大学の部活動は3密になるため休止、授業はオンラインのため、アパートで3食、自炊をしているとのこと。
 高校生の頃は、勉強と部活動で夜半まで全力投球し、帰宅後は山のような宿題に追われ、修行僧のような日々を過ごしていた長女。
 その長女が「今日の夕食は、オムライス作ったよ!」「今日は、うどんにネギとにんじんを刻んでいれて食べた。」「豆腐がたくさんあるんだけど何作ったらいい?」と電話をしてくる。
 彼女は、生まれて初めてのゆったりとした時間を、食事がつくることができて幸せだと言っていた。
 高校生の次女も、家族のご飯を作ってくれたり、台所の片付けをよくしてくれるようになった。共働きの私たち夫婦が、朝に晩に家事を分担してやっているところ、「今日は私が食器洗っておくよ。」「今日は、私がおやつを作ったよ。」と家族が喜ぶことをしてくれる。次女作の、国産レモンで作ったタルトは、絶品であった。 

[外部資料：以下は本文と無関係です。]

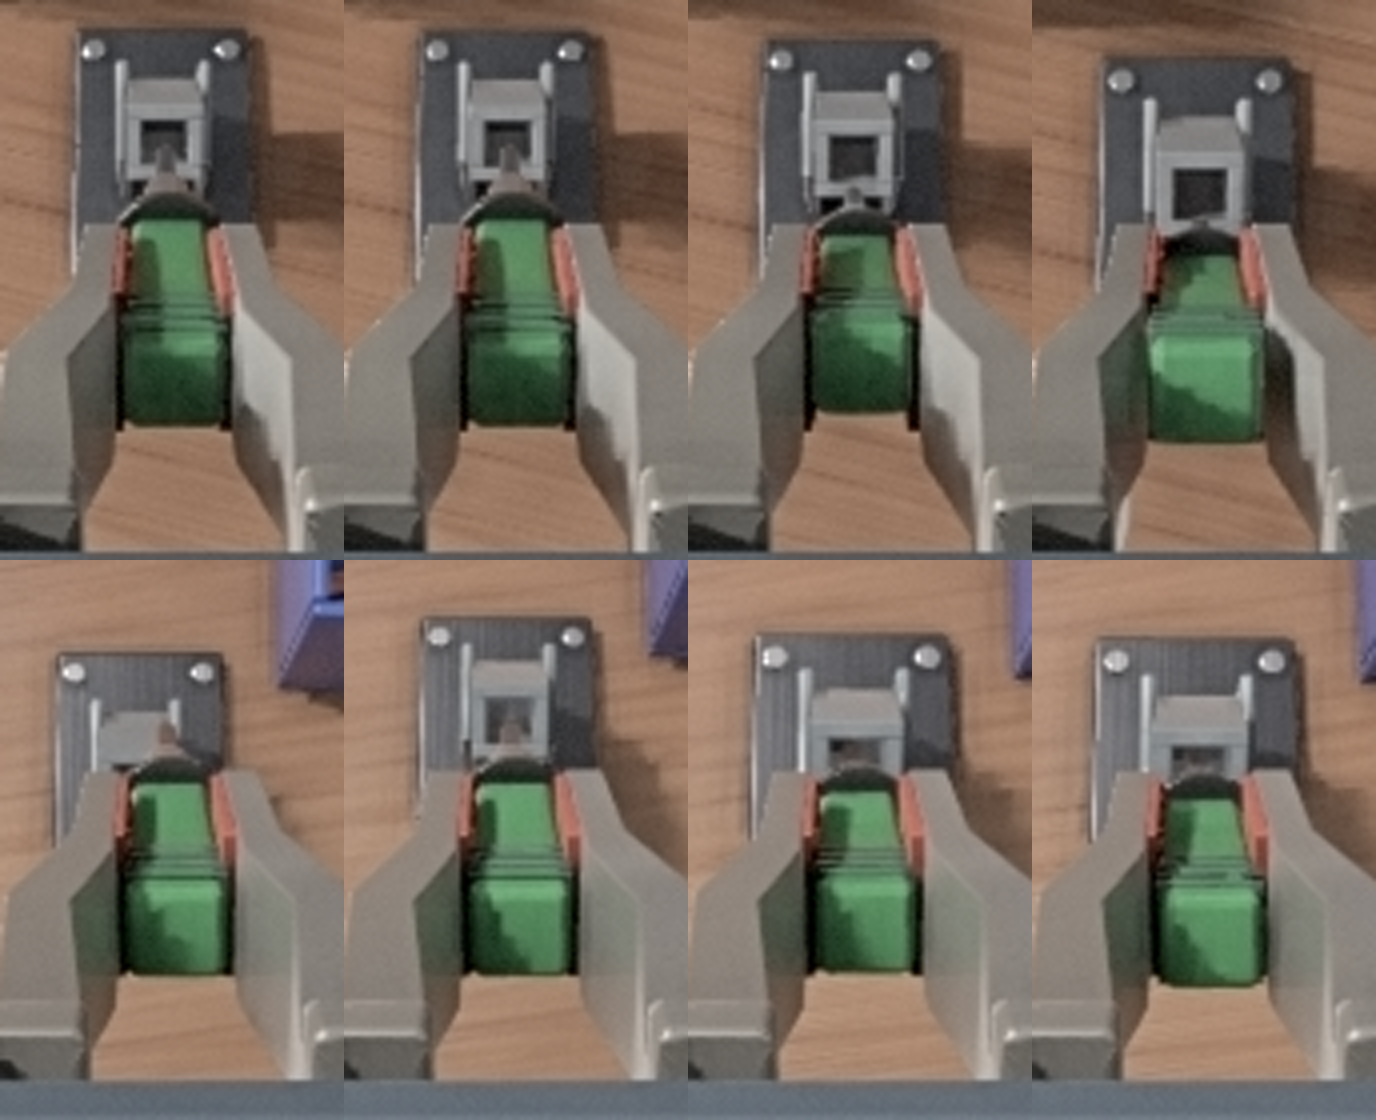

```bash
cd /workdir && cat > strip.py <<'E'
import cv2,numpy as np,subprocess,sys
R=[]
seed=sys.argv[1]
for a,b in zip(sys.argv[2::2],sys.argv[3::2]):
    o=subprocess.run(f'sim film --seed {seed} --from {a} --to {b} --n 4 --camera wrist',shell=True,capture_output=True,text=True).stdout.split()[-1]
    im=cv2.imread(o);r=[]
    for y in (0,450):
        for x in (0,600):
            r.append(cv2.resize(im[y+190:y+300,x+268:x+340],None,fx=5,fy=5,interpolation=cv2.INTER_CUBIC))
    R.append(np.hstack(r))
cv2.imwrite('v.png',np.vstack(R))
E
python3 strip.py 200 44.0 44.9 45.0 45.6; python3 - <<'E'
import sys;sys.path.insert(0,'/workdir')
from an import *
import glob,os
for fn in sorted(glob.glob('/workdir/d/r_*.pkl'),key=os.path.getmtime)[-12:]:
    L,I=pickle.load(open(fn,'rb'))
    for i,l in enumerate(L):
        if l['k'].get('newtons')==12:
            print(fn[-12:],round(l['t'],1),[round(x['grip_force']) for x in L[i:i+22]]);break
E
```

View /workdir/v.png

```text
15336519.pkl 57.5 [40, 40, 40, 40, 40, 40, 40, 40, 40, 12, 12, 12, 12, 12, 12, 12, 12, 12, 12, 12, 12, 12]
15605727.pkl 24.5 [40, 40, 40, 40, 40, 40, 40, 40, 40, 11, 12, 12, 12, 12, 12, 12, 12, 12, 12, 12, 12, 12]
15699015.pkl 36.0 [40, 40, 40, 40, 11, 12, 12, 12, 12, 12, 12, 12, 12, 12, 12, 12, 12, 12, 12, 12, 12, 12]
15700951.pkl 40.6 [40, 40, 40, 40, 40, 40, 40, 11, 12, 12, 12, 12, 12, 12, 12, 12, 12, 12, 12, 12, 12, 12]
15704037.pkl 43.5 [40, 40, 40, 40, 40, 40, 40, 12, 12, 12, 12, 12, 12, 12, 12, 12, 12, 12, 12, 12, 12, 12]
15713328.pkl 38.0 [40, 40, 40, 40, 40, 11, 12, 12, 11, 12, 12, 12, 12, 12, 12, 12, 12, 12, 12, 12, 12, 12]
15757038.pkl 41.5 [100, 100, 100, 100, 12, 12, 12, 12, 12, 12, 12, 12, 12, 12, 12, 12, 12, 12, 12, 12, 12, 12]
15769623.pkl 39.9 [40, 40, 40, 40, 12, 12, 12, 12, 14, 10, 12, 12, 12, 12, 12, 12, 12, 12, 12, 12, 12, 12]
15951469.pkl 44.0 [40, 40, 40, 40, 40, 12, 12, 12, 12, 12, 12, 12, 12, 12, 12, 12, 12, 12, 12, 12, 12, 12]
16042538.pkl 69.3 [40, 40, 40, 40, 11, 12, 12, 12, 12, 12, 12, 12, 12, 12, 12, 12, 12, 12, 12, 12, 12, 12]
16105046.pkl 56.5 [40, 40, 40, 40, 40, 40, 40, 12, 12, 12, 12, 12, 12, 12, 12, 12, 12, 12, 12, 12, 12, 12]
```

画像7 時間があると子供は怠惰になるのではないか。何かをやらせないといけないと、親は習い事をさせたり、スポーツをさせたり、いろいろと子供の教育に気を回す。しかし、時には、何もしない時間が必要なのではないか、その何もない時間の中で、子供が自ら興味を持つことを見つけ出すこと。それを親は、そっと見守り手助けをすることが必要なのではないかと思った。
 これが、この在宅期間での10代半ばの思春期の子供を持つ親の立場からの私の感想である。

 コロナの影響で、いまだ苦しんでおられる方、そして、金銭的に困窮している人もおられ、心が痛む。そういう方々に平安が訪れるよう祈りつつ、
未来ある子供たちの教育を、実りあるものにしたいと思う、今日この頃である。